The decision to mirror or not to mirror the log device hinges around one
single solitary failure condition...

In normal operation, a log device is write only.  Never gets read until
after an ungraceful system crash.  Unfortunately, it is sometimes possible
for flash memory to enter a failure state which is undetected by writes, and
only detected upon reads.  In this state, you effectively have no log
device, but you think you do.  If you're in that failure state and you have
an ungraceful crash, then you lose whatever you thought you had in the log.

Maybe it will help if you periodically remove the log device, and then read
& write the whole log device to verify it's operational (be sure to actually
detect failures if any) and then re-add the log device to the pool.  Seems
logical.  Probably nobody's ever tested it.

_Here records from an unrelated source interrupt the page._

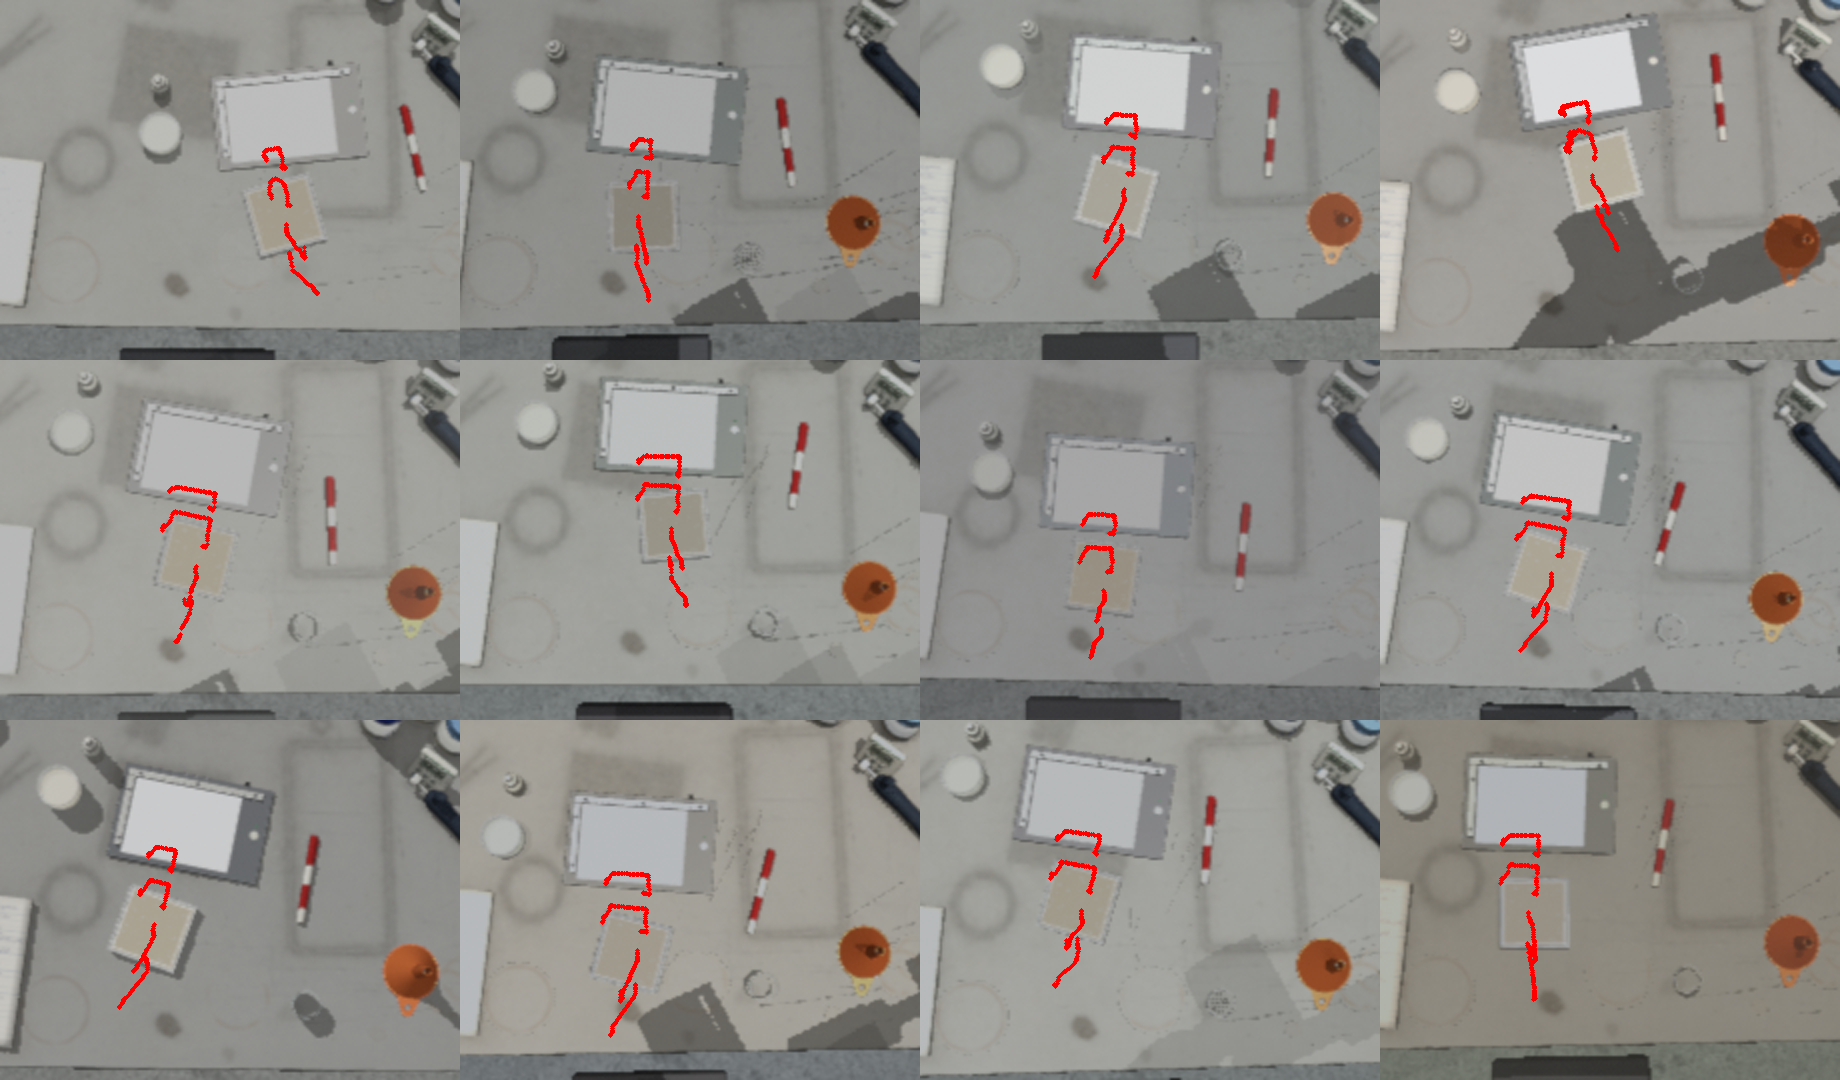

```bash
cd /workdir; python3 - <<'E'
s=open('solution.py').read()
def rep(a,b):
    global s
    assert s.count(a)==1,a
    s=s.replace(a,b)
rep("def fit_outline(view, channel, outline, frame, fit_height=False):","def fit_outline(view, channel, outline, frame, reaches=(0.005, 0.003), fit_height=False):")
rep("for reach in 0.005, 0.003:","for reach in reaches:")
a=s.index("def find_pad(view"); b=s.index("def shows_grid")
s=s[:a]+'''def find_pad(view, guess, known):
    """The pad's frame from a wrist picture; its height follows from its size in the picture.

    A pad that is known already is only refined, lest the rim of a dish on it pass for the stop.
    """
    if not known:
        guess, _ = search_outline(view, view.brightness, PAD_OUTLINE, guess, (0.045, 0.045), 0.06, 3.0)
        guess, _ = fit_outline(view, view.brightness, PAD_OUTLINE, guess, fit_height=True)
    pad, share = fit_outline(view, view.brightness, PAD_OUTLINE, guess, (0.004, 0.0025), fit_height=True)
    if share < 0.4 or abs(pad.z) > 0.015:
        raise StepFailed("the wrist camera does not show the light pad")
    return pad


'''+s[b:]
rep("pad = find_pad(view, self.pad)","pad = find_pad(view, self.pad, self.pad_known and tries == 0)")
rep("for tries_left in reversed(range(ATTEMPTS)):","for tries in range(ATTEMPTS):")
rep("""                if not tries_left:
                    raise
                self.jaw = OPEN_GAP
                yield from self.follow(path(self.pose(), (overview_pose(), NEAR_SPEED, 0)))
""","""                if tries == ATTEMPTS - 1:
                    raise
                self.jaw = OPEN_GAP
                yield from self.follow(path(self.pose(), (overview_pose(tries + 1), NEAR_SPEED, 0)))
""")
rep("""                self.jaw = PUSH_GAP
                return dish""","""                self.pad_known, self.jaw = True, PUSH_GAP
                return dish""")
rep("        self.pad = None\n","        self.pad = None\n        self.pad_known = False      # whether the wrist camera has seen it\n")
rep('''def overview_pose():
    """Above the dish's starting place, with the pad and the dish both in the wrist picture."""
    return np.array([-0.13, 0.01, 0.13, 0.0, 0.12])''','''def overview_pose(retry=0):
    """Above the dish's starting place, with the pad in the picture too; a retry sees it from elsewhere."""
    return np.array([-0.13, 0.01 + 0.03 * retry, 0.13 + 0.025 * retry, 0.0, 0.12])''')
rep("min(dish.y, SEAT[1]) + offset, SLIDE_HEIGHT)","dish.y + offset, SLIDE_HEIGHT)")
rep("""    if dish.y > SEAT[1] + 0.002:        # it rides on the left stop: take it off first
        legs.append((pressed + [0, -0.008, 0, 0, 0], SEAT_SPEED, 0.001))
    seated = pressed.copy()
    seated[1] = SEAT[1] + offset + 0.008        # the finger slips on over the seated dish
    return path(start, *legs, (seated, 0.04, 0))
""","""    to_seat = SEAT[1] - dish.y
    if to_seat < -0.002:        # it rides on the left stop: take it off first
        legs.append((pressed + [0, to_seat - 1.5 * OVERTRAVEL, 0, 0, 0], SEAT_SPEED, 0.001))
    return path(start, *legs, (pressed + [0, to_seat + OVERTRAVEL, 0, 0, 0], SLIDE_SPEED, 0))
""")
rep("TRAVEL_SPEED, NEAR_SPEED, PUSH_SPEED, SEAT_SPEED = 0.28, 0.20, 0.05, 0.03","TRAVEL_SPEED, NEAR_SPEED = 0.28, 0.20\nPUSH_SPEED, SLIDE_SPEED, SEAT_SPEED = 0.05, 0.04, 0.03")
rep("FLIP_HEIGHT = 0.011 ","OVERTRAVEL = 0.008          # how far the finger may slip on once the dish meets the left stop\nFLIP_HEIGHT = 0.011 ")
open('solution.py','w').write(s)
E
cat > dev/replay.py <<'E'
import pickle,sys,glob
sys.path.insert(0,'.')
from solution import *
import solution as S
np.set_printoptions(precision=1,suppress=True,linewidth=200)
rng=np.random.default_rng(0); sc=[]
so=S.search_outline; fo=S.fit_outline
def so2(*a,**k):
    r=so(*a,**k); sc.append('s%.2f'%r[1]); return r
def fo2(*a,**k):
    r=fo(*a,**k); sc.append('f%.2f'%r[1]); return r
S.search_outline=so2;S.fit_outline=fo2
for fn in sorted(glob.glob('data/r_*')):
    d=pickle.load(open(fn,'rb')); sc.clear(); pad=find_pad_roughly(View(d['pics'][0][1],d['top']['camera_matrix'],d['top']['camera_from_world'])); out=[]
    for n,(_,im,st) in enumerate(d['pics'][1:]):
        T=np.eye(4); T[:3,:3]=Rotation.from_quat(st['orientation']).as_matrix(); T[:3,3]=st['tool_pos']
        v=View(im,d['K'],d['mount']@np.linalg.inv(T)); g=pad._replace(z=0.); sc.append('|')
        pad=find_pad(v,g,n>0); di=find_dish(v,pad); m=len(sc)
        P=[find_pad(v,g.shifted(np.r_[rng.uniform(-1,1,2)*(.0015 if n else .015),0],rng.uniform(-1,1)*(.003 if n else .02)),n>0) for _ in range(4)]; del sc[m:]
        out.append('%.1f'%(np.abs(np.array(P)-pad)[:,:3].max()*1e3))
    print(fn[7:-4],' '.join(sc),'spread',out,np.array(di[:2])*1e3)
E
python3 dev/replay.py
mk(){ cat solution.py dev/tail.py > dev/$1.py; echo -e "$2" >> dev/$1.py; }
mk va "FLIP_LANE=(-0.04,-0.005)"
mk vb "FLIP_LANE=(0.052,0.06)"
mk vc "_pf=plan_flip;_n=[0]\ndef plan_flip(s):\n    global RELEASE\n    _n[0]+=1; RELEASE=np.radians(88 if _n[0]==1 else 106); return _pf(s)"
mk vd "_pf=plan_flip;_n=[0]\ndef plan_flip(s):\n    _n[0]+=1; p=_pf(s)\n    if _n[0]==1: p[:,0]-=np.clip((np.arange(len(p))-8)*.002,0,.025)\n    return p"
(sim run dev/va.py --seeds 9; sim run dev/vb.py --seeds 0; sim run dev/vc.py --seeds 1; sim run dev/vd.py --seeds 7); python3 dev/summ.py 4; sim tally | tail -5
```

If you have a failed unmirrored log device at the same time as an ungraceful
system crash, then you lose data.  (Up to 30 sec, or 5 sec worth, depending
on your system.)

Your decision to mirror or not to mirror all hinges around your fear of the
aforementioned coincidence of log device failure & ungraceful system crash.
Bear in mind, that mirroring does not eliminate the possibility of both log
devices being in the same undetected failure state.  It doesn't eliminate
the problem, only reduces the probability.